The stereotactic frame would be a crucial component to the surgery, allowing doctors to precisely place the electrodes in a deep region of the brain known as the subthalamic nucleus.
If the frame moves even the smallest bit during the surgery, “you’re done,” Kopell said. “It’s like being in the middle of the ocean and losing your compass and sextant.”
With a large syringe filled with a local anesthetic, Kopell injected four spots on Lammers’ head, two in the forehead and two in the back of the head.
Using a screwdriver and an Allen wrench, Kopell turned the screws deeper, firmly affixing the frame to Lammers’ cranium.

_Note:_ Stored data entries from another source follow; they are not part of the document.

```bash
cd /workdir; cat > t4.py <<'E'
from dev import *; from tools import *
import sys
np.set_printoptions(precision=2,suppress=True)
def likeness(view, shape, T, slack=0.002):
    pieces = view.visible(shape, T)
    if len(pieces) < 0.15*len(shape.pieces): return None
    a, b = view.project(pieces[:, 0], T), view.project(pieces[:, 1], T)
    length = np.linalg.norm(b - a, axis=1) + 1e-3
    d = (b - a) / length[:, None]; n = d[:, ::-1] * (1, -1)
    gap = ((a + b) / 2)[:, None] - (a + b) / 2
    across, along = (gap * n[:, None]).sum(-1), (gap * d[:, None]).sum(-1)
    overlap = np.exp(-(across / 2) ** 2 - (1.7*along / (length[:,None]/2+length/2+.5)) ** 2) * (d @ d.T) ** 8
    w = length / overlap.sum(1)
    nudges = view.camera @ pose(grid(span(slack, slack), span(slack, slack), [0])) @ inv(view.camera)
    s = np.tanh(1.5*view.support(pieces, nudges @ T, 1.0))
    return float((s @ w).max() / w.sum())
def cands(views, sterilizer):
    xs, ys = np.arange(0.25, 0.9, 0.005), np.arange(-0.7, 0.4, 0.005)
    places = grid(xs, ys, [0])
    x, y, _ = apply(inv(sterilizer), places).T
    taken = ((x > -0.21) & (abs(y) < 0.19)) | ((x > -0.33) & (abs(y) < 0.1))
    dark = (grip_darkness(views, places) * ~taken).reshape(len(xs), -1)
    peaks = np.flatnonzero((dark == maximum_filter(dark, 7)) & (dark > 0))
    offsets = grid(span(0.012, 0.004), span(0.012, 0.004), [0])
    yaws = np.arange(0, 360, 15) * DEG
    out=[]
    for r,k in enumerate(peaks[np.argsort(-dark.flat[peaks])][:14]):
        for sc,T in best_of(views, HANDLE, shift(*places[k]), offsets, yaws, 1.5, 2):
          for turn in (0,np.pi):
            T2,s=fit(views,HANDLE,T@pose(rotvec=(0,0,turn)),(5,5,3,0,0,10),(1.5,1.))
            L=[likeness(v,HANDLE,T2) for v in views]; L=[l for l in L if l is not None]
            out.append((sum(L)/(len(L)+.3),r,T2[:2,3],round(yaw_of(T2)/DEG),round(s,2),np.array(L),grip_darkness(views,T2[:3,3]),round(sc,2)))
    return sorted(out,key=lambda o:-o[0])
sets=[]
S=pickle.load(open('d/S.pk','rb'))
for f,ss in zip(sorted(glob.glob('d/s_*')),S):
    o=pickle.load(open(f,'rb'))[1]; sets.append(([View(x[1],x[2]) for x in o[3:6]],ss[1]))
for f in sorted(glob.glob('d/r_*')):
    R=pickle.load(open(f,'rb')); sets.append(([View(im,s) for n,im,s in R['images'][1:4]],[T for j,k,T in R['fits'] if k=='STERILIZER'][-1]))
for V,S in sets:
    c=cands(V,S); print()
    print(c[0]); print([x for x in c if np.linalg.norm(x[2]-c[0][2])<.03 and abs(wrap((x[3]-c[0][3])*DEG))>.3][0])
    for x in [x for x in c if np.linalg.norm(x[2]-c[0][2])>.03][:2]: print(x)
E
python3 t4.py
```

When Lammers is in stressful situations, his tremors often get worse. His right hand and arm shook vigorously as the frame was attached.
“This is where it gets tight,” Kopell said, making one last turn. “All right, you’re headed off to a CAT scan. I’ll see you in the operating room.”
The metal box now spread across his eyes, nose and ears evoked an image of Frankenstein’s monster meets Hannibal Lecter.
With his right hand shaking, Lammers was placed on the movable table of a CT scanner and rolled inside a large ring for one more picture of his brain, this time with the metal frame around his head.
The frame, as well as a guide device and other attachments that get bolted to it, allows doctors to precisely insert the metal probe that will be driven down into the brain.
The positioning is done by merging a magnetic resonance imaging picture of Lammers’ brain that was taken a week earlier with the CT scan of his brain and the head frame taken the morning of the surgery.
Ultimately, doctors need to place the tip of the electrode at an exact spot about five inches beneath the top of the skull.
And then they need to do it a second time for the corresponding spot on the other side of the brain.
The target brain region for both electrodes - the subthalamic nucleus - is an oblong mass of cells about the size of a small black olive that sits near the bottom of the brain. It is involved in regulating movement.
“Hitting the right part of the subthalamic nucleus is like being in Earth’s orbit and trying to hit home plate at Yankee Stadium with a baseball,” said Kopell, an assistant professor of neurosurgery at the Medical College of Wisconsin. “If you put it in the wrong area, you’re going to get more side effects or you’re not going to get the (beneficial) effects you are looking for.”
Although Lammers has had Parkinson’s for more than two decades, much of his decline has taken place over the last five years, including worsening tremors, rigidity, slowness of movement and dyskinesia, a type of involuntary movement such as jerking or twisting caused by levodopa, the main drug used to treat Parkinson’s.
He had to retire from his job as a precision woodworker in 1999 because his work pace had slowed so much. [300 Tips for Making Life with Parkinson’s Disease Easier]
When he walks, at times, it looks as if he is marching in place.